Yellow fever occurs only in Africa and South America. The clinical spectrum of yellow fever ranges from subclinical infection to overwhelming pansystemic disease. Yellow fever has an abrupt onset after an incubation period of 3–6 days, and usually includes fever, prostration, headache, photophobia, lumbosacral pain, extremity pain (including the knee joints), epigastric pain, anorexia, and vomiting. The illness might progress to liver and renal failure, and hemorrhagic symptoms and signs caused by thrombocytopenia and abnormal clotting and coagulation can occur. The fatality rate of severe yellow fever is approximately 20%.
Treatment for yellow fever consists of providing general supportive care and varies, depending on which organ systems are involved. No effective specific antiviral therapy for yellow fever has been identified.
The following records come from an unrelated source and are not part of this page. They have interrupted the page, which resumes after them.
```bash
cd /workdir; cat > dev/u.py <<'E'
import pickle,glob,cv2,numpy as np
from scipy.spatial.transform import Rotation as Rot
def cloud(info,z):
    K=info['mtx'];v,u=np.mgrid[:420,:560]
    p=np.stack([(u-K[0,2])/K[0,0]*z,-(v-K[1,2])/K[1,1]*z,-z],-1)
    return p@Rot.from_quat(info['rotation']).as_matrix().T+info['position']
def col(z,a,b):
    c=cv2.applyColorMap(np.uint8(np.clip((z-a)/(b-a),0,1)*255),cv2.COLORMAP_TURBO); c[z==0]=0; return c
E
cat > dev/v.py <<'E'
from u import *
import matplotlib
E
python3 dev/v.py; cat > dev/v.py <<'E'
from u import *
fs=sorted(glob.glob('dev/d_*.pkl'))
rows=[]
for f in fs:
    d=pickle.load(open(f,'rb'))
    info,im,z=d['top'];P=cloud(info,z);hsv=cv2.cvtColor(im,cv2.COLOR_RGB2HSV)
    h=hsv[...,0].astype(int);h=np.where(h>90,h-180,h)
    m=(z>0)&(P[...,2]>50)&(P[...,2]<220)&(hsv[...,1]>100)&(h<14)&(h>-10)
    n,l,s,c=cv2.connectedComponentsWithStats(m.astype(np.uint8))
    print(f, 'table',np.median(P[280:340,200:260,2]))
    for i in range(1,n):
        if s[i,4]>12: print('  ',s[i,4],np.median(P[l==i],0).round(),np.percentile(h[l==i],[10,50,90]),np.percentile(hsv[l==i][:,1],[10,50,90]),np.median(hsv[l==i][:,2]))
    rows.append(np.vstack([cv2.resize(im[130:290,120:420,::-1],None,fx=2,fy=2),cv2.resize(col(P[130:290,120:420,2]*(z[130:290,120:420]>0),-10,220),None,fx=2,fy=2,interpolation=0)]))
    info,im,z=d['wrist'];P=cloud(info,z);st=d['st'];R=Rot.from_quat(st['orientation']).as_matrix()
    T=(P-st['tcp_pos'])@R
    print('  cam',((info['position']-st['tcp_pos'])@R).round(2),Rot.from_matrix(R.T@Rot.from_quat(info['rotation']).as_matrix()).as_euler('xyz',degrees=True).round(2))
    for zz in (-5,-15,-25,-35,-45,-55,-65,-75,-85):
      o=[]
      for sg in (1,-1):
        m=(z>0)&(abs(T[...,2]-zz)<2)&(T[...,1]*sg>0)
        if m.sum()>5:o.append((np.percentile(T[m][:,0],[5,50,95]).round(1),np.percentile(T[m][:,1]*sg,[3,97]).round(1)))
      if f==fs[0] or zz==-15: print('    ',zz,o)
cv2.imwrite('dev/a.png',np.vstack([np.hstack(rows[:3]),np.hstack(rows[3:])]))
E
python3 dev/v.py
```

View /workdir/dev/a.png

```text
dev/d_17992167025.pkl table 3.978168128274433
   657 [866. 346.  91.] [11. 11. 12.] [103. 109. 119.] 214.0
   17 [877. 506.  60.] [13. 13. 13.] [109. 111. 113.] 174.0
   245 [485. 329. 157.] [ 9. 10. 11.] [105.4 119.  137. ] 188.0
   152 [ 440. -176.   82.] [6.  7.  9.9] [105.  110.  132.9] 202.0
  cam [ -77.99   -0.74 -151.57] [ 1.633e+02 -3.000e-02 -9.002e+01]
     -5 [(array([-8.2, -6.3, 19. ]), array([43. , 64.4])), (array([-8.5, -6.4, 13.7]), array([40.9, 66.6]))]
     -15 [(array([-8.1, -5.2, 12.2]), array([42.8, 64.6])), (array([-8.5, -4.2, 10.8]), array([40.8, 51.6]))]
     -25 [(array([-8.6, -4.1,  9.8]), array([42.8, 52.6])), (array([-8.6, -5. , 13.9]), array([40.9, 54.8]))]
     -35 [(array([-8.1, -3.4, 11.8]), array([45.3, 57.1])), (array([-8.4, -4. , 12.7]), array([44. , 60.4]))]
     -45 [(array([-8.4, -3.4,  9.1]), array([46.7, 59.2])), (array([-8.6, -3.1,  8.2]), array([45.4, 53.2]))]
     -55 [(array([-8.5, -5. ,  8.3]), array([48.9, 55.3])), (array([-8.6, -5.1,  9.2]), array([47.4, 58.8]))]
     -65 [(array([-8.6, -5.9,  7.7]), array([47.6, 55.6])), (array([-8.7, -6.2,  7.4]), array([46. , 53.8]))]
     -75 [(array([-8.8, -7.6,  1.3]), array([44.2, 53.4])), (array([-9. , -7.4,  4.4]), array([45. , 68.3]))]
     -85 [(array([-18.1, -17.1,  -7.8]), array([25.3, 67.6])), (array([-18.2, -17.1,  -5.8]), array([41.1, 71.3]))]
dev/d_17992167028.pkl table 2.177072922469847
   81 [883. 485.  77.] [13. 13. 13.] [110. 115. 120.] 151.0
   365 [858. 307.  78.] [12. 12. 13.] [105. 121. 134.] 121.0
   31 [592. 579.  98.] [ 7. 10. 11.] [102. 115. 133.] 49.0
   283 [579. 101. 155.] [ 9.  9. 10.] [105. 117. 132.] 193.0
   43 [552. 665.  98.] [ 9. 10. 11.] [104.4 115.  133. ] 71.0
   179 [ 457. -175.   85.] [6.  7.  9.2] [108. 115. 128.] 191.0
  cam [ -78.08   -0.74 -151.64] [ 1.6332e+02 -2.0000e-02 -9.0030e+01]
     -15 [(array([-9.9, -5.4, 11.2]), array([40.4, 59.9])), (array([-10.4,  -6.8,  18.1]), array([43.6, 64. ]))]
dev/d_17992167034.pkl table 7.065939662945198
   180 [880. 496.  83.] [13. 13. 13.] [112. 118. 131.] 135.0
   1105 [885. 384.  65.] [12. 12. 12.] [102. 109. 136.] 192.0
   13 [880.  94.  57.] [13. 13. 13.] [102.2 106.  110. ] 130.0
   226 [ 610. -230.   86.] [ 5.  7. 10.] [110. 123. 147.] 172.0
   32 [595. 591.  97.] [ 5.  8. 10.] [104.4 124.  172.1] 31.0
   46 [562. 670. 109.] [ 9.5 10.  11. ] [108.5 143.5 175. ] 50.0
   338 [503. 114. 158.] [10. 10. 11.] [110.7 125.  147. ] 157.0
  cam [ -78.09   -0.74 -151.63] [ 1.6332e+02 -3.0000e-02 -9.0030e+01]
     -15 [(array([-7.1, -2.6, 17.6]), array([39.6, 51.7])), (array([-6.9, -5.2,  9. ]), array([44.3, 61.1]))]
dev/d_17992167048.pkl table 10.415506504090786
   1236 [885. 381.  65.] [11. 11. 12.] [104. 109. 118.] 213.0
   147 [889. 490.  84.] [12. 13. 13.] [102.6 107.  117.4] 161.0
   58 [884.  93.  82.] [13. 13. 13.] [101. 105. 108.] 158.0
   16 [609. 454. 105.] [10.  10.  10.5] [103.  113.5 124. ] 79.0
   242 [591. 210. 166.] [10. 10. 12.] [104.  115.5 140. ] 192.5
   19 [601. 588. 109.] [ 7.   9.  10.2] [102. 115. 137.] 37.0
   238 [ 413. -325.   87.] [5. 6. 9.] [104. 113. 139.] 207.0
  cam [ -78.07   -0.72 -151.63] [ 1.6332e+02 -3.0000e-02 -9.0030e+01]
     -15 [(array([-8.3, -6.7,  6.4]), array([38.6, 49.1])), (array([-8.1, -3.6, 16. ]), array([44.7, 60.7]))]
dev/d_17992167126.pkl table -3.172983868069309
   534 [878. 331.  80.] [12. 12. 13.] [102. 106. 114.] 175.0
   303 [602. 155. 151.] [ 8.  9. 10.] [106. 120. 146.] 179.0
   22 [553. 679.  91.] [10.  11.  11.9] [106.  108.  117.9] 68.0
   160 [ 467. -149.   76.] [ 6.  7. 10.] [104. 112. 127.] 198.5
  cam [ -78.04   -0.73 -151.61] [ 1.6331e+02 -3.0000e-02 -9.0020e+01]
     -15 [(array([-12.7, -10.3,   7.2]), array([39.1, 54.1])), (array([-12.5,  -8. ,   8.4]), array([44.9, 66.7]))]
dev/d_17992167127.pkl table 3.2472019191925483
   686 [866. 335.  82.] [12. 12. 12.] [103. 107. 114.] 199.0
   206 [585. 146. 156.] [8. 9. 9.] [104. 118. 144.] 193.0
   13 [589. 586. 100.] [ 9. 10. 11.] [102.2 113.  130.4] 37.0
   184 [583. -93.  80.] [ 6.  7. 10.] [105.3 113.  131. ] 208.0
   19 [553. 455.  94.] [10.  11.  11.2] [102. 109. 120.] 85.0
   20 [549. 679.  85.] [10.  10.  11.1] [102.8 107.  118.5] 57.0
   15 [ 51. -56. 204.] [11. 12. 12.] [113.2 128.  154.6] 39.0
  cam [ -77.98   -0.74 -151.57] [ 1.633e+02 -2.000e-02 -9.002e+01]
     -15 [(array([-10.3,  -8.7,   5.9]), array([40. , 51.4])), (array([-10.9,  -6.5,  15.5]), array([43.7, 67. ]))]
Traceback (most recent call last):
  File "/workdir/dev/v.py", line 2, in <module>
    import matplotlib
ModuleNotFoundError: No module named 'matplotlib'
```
Two forms of yellow fever, urban and jungle, are epidemiologically distinguishable. Clinically and etiologically they are identical. Urban yellow fever is an epidemic viral disease of humans transmitted from infected to susceptible persons by Aedes aegypti mosquitoes, which breed in domestic and peridomestic containers (e.g., water jars, barrels, drums, tires, or tin cans) and thus in close association with humans. In areas where Ae. aegypti has been eliminated or suppressed, urban yellow fever has disappeared.
Urban yellow fever can be prevented by vaccinating human populations at risk for infection or by suppressing populations of Ae. aegypti mosquitoes so that they no longer perpetuate infection. Jungle yellow fever can most effectively be prevented by vaccination of human populations at risk for exposure.